La vie sans principe (1863) et La Désobéissance civile (1849) de Henry David Thoreau, et De la servitude volontaire (1576) d’Etienne de la Boétie : dans le contexte politique que connaît aujourd’hui la société française, il est profitable de lire ces trois courts textes ; deux auteurs, deux visions critiques du pouvoir, contre la royauté chez De la Boétie, contre la démocratie des puissants dans l’Amérique pré-industrielle chez Thoreau.
De la Boétie critique la royauté française, mais par le biais d’une critique généralisée à tous les pouvoirs tyranniques, qu’ils s’incarnent dans un individu ou un petit groupe. Ce qui lui permet de ne cibler personne, mais finalement de fournir des arguments révolutionnaires à tous les peuples opprimés.

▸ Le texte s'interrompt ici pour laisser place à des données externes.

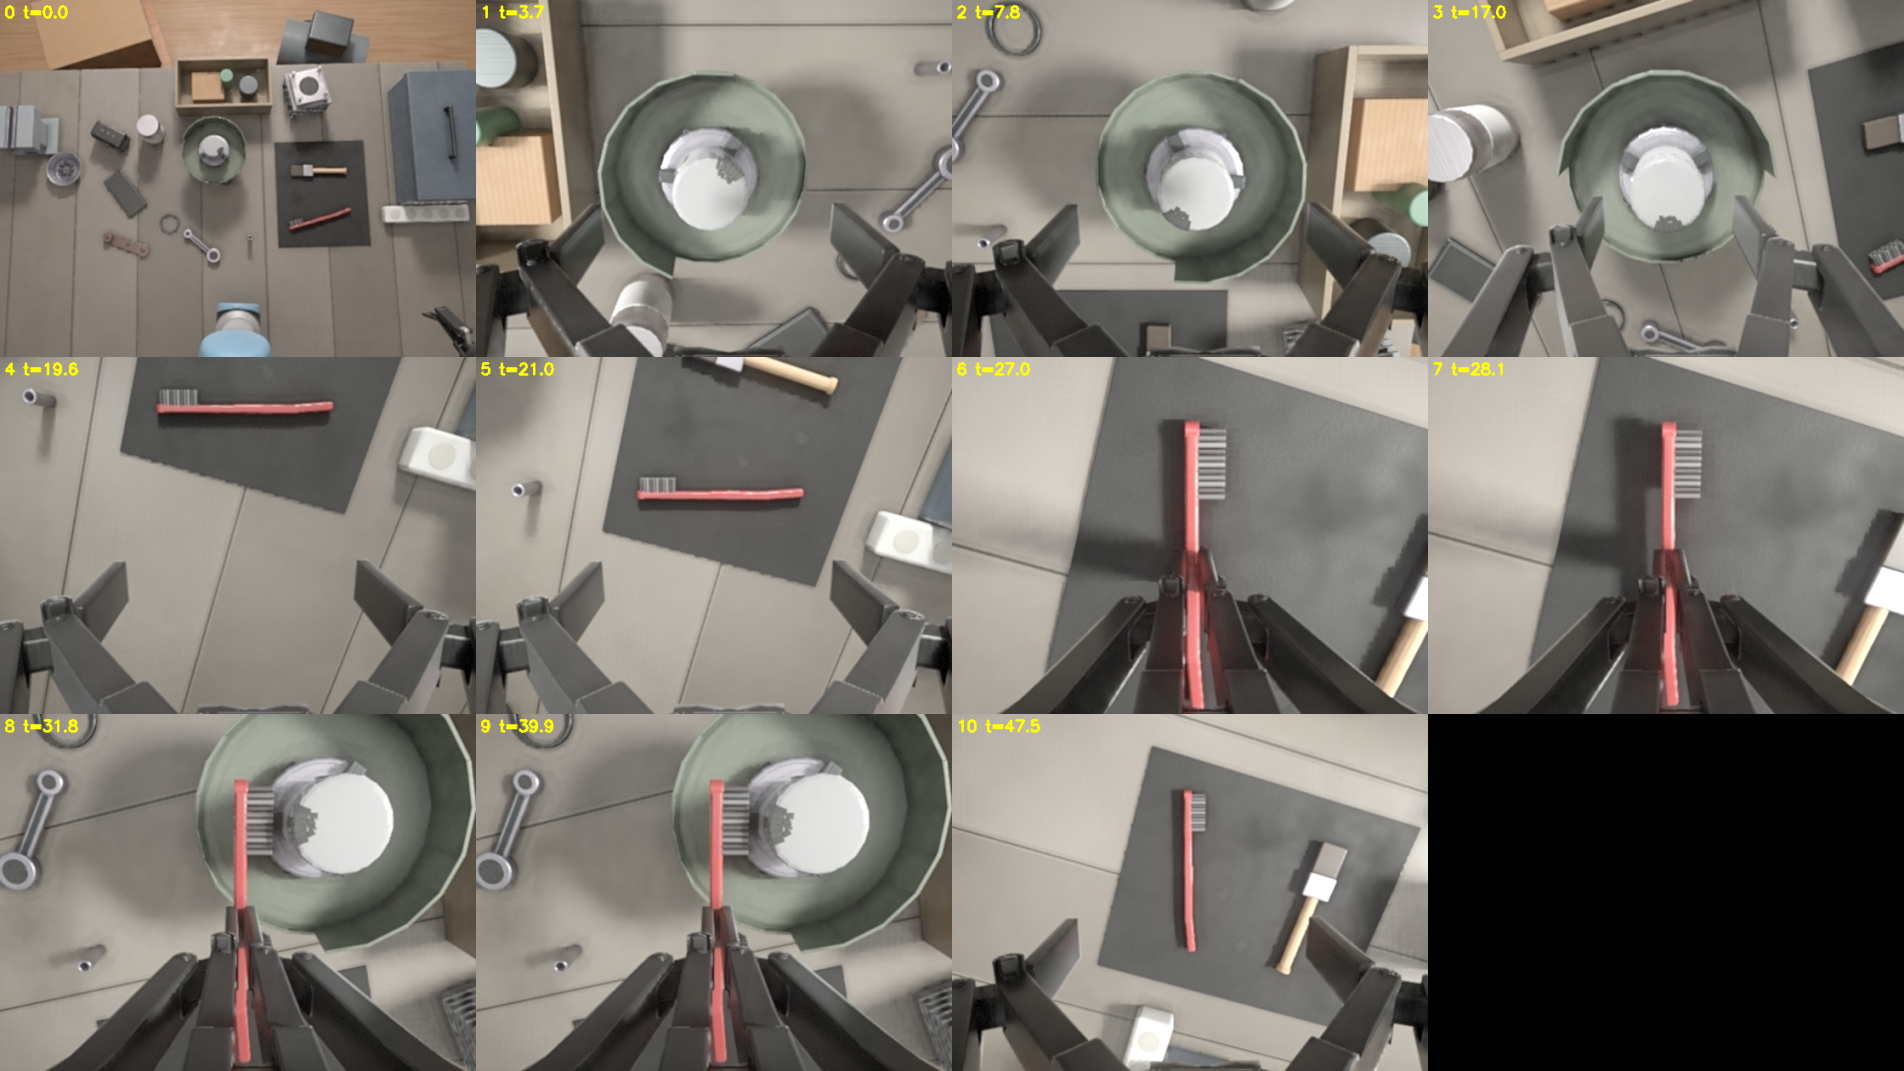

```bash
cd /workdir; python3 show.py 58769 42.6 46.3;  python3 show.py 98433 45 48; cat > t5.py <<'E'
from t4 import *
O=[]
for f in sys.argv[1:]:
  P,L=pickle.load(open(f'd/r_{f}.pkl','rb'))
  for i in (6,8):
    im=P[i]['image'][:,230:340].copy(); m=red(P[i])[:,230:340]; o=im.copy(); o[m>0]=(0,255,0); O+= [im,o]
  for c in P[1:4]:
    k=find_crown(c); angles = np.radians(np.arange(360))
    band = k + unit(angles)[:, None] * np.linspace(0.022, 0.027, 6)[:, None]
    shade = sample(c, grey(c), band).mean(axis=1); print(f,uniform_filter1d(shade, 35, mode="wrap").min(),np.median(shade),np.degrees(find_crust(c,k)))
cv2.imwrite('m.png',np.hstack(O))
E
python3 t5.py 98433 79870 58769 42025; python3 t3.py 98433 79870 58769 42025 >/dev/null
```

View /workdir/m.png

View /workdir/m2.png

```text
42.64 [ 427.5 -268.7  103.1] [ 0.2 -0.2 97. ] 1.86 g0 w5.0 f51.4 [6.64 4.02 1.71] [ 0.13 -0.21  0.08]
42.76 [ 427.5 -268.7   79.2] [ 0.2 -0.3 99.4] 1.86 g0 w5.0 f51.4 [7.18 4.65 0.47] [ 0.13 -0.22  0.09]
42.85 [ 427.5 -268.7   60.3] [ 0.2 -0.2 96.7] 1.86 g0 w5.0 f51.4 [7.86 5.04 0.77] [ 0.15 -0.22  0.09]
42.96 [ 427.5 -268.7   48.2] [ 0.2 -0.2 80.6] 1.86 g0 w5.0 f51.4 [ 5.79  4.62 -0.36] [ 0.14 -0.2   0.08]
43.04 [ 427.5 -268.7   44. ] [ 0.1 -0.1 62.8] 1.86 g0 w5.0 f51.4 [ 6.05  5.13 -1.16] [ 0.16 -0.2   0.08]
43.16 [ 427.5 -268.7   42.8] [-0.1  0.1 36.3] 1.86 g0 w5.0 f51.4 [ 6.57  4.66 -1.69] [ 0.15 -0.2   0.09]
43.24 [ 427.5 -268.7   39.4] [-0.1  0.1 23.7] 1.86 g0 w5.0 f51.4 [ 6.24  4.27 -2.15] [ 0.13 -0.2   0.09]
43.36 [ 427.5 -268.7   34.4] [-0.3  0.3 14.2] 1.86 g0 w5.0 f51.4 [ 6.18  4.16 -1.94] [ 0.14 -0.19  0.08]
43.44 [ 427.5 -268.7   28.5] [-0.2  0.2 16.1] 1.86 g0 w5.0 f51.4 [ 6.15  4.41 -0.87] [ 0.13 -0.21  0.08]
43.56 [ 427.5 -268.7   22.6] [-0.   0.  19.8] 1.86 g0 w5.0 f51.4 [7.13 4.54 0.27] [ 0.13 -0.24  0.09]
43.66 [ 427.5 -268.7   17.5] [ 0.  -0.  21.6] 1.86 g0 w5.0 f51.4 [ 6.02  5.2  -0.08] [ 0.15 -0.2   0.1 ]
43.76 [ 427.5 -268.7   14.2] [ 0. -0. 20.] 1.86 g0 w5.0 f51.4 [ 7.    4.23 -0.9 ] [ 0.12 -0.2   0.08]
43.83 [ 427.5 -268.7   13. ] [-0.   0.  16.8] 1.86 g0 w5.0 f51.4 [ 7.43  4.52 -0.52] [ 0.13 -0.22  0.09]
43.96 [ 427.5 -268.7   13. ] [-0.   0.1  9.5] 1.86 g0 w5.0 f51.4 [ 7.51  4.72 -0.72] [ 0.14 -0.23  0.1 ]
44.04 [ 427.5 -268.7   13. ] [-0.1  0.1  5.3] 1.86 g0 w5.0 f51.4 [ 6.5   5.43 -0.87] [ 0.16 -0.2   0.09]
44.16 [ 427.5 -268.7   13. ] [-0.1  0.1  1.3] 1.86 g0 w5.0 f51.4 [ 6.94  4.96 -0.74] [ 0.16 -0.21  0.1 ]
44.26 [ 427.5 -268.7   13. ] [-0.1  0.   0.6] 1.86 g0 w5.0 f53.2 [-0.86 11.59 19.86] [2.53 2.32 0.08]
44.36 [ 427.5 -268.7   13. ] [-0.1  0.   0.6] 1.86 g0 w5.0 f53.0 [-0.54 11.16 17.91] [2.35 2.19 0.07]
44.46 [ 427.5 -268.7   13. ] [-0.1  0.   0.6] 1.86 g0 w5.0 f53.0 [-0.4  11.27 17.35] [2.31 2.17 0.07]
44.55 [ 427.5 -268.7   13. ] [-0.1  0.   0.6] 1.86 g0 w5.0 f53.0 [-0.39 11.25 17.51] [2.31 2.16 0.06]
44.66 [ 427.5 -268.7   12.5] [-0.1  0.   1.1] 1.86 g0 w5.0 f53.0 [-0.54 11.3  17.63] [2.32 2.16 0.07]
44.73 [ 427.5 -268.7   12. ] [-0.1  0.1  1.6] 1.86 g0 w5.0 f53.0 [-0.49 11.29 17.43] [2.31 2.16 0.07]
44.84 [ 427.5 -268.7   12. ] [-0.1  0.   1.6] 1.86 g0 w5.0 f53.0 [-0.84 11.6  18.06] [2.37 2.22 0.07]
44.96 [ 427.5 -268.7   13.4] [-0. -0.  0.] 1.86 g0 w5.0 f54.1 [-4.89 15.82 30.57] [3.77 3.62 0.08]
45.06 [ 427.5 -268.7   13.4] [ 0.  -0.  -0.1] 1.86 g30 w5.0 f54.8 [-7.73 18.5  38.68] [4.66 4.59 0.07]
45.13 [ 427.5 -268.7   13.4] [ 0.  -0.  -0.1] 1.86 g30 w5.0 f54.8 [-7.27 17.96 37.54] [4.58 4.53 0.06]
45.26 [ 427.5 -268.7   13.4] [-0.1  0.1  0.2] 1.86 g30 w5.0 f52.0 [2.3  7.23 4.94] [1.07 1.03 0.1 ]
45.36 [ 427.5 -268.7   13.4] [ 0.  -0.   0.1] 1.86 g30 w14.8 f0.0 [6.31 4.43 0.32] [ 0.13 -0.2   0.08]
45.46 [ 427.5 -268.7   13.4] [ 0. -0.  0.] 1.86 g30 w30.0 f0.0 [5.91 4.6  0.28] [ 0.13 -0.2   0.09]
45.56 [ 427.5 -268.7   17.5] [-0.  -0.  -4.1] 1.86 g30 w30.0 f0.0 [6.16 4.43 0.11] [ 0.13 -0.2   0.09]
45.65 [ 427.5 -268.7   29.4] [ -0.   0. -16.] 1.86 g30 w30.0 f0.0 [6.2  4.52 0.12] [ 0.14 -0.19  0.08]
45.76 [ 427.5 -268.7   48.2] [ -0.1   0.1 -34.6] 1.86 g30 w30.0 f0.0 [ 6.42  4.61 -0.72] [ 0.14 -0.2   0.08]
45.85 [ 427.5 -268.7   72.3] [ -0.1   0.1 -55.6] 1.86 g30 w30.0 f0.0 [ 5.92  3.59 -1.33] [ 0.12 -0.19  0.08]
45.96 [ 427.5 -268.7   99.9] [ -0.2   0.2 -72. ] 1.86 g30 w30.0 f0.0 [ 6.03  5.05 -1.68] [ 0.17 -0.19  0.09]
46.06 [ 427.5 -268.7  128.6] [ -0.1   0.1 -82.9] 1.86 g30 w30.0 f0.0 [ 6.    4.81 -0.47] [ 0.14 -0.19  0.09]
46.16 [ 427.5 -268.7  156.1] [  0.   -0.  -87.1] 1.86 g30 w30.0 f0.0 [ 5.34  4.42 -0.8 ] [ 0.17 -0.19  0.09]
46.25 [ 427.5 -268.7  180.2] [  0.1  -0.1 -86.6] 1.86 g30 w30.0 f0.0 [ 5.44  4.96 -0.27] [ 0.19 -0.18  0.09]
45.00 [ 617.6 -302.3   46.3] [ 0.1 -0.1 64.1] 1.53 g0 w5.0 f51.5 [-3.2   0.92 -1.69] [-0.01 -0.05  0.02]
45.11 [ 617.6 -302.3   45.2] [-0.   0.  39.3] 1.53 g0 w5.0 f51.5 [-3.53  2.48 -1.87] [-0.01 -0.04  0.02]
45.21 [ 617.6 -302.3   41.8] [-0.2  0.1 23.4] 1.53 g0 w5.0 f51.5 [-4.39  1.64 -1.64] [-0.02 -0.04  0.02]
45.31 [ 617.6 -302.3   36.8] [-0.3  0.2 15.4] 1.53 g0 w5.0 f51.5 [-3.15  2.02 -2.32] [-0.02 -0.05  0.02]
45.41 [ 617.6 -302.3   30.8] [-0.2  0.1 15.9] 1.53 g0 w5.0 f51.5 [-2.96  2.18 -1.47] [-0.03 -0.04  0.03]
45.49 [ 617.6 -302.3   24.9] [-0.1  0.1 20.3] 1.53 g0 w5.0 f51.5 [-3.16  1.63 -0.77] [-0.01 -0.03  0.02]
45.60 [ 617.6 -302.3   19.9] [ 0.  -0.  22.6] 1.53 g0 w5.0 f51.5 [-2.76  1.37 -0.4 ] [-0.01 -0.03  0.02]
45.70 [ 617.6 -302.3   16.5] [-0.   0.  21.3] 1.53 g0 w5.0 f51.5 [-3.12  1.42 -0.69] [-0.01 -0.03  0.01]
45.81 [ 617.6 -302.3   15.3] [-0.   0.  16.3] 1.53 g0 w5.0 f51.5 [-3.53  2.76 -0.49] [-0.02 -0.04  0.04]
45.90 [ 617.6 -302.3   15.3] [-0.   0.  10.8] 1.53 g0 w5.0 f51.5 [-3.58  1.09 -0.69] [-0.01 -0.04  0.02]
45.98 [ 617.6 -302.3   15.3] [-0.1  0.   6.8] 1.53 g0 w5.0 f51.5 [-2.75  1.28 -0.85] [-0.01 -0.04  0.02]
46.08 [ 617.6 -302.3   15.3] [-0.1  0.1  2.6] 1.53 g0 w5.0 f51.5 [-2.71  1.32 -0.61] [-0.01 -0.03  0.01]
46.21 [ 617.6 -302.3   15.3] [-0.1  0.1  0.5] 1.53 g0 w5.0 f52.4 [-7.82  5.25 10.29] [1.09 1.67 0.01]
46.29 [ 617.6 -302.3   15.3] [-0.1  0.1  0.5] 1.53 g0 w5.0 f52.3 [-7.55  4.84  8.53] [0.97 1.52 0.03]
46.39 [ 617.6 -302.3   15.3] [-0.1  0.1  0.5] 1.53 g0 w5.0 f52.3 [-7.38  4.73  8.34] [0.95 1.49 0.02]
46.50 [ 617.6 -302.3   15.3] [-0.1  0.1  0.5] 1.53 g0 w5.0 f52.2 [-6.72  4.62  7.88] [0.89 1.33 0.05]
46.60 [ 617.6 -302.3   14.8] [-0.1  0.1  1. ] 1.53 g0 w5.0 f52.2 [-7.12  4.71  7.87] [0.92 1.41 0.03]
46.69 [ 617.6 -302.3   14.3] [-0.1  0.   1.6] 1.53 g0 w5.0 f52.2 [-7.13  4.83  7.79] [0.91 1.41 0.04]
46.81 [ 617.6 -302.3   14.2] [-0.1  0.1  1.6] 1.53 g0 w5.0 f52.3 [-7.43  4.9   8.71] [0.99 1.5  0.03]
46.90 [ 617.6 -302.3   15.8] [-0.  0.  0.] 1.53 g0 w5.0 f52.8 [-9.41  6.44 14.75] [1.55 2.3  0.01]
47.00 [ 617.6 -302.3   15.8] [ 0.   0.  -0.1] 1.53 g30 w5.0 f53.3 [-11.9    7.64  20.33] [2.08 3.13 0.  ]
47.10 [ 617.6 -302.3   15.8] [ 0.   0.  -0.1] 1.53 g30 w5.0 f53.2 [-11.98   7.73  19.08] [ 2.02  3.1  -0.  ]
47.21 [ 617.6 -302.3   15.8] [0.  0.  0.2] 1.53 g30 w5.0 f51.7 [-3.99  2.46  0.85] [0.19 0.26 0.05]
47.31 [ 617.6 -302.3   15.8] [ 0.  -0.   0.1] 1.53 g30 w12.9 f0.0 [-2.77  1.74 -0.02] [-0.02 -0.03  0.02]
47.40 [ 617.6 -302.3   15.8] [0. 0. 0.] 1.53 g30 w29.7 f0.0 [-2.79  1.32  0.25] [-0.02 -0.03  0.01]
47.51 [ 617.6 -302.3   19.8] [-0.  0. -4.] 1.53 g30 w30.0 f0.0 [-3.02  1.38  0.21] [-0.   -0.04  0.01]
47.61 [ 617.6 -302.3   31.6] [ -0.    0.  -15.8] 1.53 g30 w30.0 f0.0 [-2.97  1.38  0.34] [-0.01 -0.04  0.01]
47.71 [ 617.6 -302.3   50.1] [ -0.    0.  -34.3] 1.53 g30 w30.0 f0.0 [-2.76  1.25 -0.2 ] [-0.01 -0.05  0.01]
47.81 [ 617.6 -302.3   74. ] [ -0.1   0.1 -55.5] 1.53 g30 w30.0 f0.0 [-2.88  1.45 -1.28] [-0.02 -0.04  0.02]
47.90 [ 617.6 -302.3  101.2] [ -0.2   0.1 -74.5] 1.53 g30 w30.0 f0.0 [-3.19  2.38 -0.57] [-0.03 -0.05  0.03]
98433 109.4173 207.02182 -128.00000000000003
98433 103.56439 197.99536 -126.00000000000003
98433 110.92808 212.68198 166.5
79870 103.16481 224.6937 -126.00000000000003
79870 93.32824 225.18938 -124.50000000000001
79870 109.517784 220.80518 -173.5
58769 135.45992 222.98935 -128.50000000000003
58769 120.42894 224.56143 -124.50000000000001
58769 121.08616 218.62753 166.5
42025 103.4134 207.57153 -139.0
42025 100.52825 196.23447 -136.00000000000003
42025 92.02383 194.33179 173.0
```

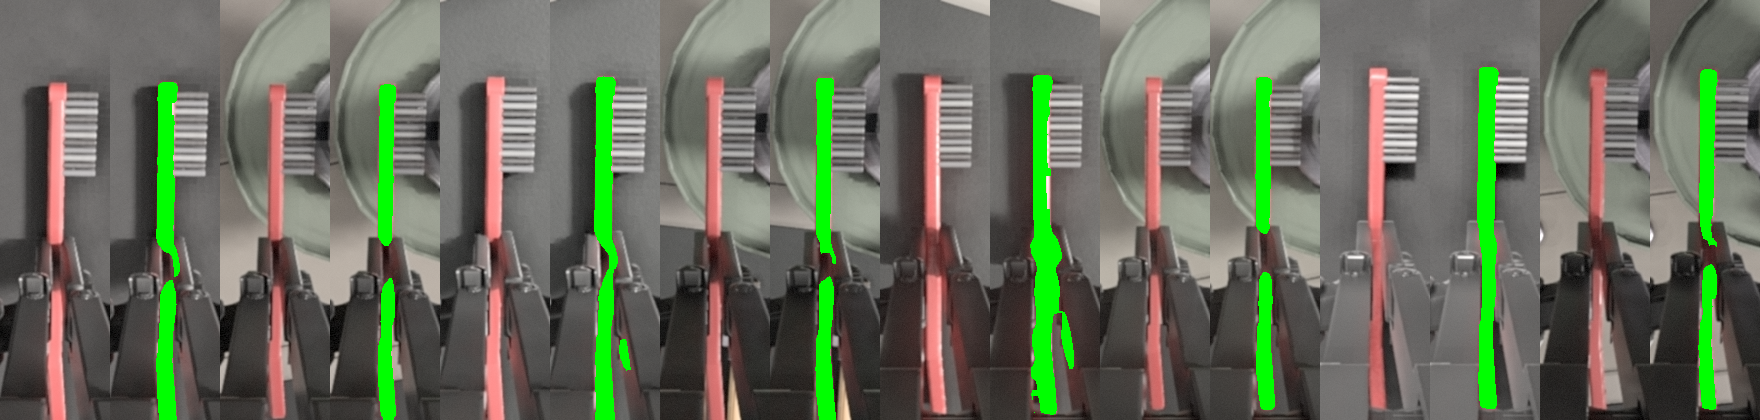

Est-ce pour autant un appel à la Révolution ? Plutôt le constat cynique que les tyrans sont bien lâches, et le peuple bien sot, un regard désabusé sur l’humanité vouée à l’humiliation. À moins que la méthode de la Boétie ne soit celle de la provocation, sans doute peu efficace à une époque où le peuple ne lit pas.
Mais aujourd’hui, De la servitude volontaire est sans doute plus efficace que la philosophie de Thoreau. Ce dernier n’est pas un révolutionnaire, ou alors la révolution doit être individuelle. La pensée de Thoreau est insaisissable, entre un individualisme libertaire et un épicurisme transcendental. Sans renier la propriété, Thoreau appelle à un mode de vie quasi autarcique, un recentrement sur l’essentiel, la nature, la satisfaction des désirs simples, et l’empathie.
En cela il n’est pas un Diogène moderne, plutôt un épicurien. Il ne refuse pas la société, mais refuse le système, encourage le vivre ensemble sans la communauté, mais surtout sans l’impôt, sans l’Etat.
Un mode de vie simple, « sans principes » qui peut faire rêver, mais qui reste très inactuel. Sa désobéissance civile, plutôt du côté de l’indifférence que du « Non ! », n’en finirait pas avec l’exploitation du puissant sur le peuple. À moins de se radicaliser en un véritable refus : celui d’être un consommateur. Une question qui ne se posait pas encore tant à l’époque de Thoreau.
Texte et illustration : Charlie PLÈS.